The bursting of last decade’s housing bubble feels like ancient history here, where first-time home buyers are competing with investors to get into single-family homes with prices approaching $1 million.
“It’s everyone from a kid out of law school to an investor from China, walking around with thousands to spend,” said Kameron Eliassian, a Los Angeles real estate agent. “I don’t know where it’s coming from, and I don’t care. Just show me proof that it’s there, and we’re good.”
After saving money for years, waiting for the residential real estate market to hit bottom, buyers all over the country appear eager to get back in, lured by low interest rates and the prospect of a good deal.
But with the number of homes for sale at historically low levels and large investors purchasing thousands of properties, buyers are facing a radically changed market and prices are quickly rising.
The percentage of homes bought with cash has shot up in many markets across the nation. Nearly a third of all homes purchased in Los Angeles during the first quarter of this year went for all cash, compared with just 7 percent in 2007. In Miami, 65 percent of homes sold were for cash deals, compared with 16 percent six years ago.
The prices on all-cash deals are also rising significantly. In Los Angeles, the median price on an all-cash home this year is about $351,000, compared with $230,000 in 2009. Over the same period, the median price over all increased to $410,000, up $85,000. In fact, last month, home prices in Southern California hit their highest level in the last five years.
All-cash buyers, typically investors eager to renovate and quickly resell or rent out homes, are making it more difficult for first-time buyers, who typically rely on mortgage loans that can take weeks or months to materialize. More California homes have been flipped in the last year than in any year since 2005.
And while Los Angeles may be a center of the frenzy, it is not an anomaly. Buyers in Boston are offering $100,000 more than the asking price or placing offers on homes they have spent only minutes in. In San Francisco, Miami and Phoenix, sellers are looking at dozens of offers within days of putting their home on the market, often accompanied by letters from would-be buyers professing their love for the property. New York City has seen similar drops in inventory, and prices have been rising steadily since 2009.

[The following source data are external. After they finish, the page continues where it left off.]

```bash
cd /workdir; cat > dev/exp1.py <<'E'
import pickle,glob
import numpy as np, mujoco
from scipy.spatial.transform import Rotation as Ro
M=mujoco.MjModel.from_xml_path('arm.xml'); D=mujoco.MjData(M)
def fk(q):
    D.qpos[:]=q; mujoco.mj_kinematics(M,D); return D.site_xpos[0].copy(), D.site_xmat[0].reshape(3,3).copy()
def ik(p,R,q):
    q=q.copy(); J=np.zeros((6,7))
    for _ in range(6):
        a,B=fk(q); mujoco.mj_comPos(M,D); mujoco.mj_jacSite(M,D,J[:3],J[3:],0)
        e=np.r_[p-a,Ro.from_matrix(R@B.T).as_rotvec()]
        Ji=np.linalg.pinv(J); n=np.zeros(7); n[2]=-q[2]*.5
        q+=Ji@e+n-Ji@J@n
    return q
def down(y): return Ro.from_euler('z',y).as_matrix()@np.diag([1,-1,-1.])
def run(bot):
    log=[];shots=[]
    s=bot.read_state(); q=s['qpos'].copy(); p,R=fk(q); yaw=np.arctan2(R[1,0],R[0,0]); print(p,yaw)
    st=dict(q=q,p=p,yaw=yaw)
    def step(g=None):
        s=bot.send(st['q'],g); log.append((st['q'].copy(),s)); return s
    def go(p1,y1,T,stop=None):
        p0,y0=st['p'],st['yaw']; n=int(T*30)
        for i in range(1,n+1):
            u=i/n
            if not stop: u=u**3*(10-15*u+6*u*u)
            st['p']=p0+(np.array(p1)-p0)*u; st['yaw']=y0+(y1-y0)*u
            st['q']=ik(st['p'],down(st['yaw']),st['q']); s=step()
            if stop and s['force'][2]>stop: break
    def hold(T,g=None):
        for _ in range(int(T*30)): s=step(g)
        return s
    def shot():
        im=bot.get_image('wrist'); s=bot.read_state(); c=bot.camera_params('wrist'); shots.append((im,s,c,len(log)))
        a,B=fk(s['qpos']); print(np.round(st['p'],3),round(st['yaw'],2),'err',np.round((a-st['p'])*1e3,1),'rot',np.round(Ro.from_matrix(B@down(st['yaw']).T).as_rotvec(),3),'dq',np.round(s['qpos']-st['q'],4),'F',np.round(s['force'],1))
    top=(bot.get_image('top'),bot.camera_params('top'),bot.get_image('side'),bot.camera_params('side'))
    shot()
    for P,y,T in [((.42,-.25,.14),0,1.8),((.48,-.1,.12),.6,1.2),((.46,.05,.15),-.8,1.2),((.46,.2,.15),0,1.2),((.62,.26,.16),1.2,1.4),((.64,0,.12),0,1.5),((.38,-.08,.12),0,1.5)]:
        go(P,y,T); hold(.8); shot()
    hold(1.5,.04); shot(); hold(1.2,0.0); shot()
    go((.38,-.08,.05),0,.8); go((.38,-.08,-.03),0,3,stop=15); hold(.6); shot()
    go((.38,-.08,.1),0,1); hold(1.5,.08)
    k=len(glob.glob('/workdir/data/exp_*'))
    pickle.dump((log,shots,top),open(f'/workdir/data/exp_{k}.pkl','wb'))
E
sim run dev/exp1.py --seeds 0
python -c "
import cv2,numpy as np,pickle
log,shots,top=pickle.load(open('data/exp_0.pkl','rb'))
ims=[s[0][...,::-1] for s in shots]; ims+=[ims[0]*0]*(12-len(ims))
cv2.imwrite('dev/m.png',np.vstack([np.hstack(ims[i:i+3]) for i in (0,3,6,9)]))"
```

Shortly after Andres Alvarez, 36, got married last fall, he began to look for a home with his wife, figuring that their steady jobs, savings and good credit would make them the perfect buyers in Los Angeles. They were ready to spend $700,000. Their optimism deflated quickly.
“We thought we were the cream of the crop, but anything that was in our price range and move-in ready, there was this insane competition,” Mr. Alvarez said. They put in nearly a dozen bids, often losing to cash buyers, before finding a two-bedroom home for $650,000. “It might be a great time to buy, but it’s a horrible time to be a buyer,” he said.
Dick and Susan Yost can vouch for that. They wanted to downsize while leaving their home in Cambridge, Mass., to their son and his family. “We bid on eight places before we finally got one,” Mr. Yost said. “The worst we bid was $85,000 over the asking price, and we didn’t get it.”
Even unappealing homes, he said, had “people all over them.”
Still, there are plenty of skeptics wondering how long the sharp price increases can last.
“People are realizing we’ve probably hit bottom, but the kinds of spikes we’re seeing in places like California seems like history is repeating itself,” said Daren Blomquist of RealtyTrac, which monitors residential sales. “That’s not sustainable for the long term, at least not for the regular home buyer, so I think there are some warning flags there.”
For agents who spent the last several years scrounging for business, the change is welcome. When Mr. Eliassian listed a three-bedroom home in the Hollywood Hills for $699,000 this year, he worried that the current renters would make it difficult to schedule prospective buyers. But with just two open houses — one meant only for other agents — nearly 300 people came through.
“I had to turn the phone off to avoid people asking to see the place,” Mr. Eliassian said.
Within the week, he had six offers, and the home sold for $745,000. He said he had represented and sold homes to more cash buyers in the last year than at any other time in his career.